It makes my bad days look pretty minor.
Some medicines leave my friend too nauseous to eat. Some leave her listless. Some leave her so disconnected, she feels, she said, "autistic." And even with the best drug cocktails she's found so far, she still lives a gray zone of some-bad-days-some-awful.
I said, "it sounds like your life is various shades of ick."
She said, "that's a perfect description."
Several weeks ago she had the good sense to commit herself to a psych ward, in order to keep herself alive. About 20% of bipolar sufferers commit suicide. (Source: bipolardisorder.com.)

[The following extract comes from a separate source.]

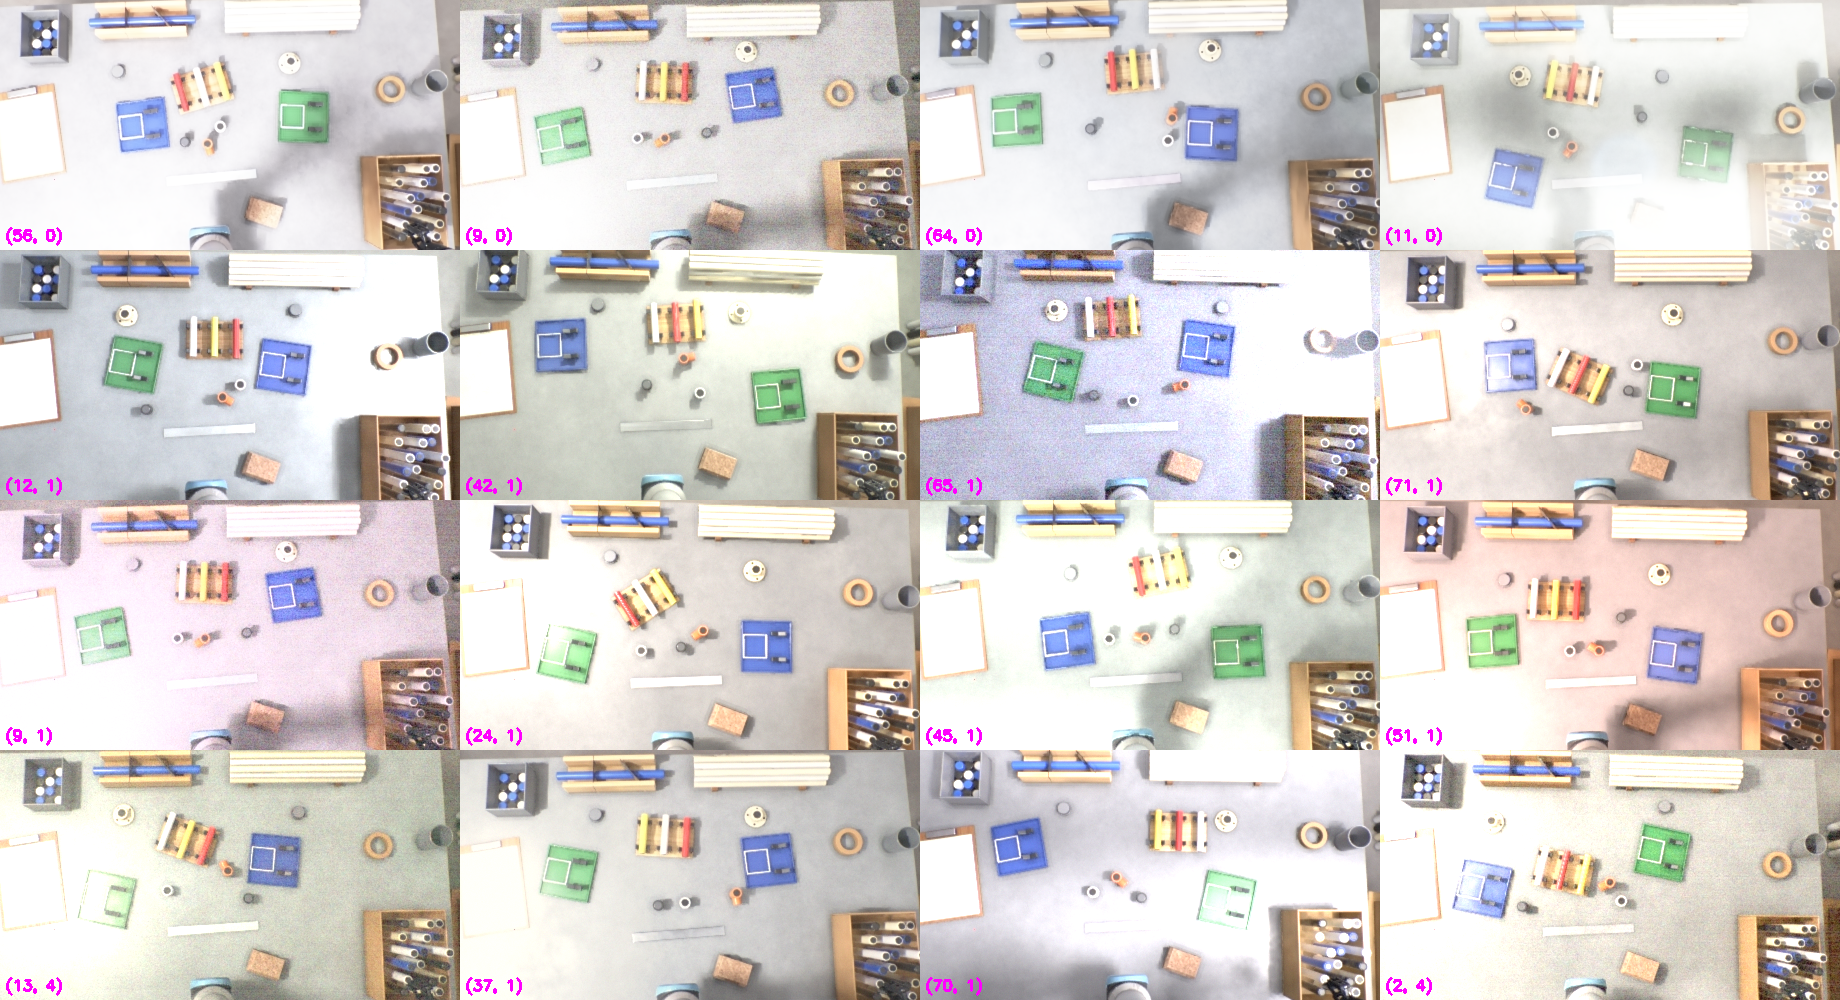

We don't really know what causes bipolar disorder, and it may be a term that covers more than one illness. But it is a brain illness, and this is the point I want to make: mental illnesses, like schizophrenia, bipolar disorder, and obsessive-compulsive disorder, are caused by chemical problems in the brain. Because they affect our personality, we tend to believe that they're different from an illness like cancer or kidney disease. We sort of blame them on the person and wish they could rise above it, shake it off, grow up, get over it.
Maybe the idea of a mental illness is too scary for most people to empathize with. It's one thing if your breast is sick or your kidney fails. But something as simple as a shift in chemicals can change who you are, fundamentally, and that's a pretty frightening concept.
If it were you, though, being forced by your own mind to wash your hands a hundred times a day, or hearing voices in your head, or wanting to toss yourself off a cliff, which would be worse: thinking there's something morally wrong with you -- something clearly not in your control? Or thinking you needed to fix the chemicals in your brain -- something for which you can get help?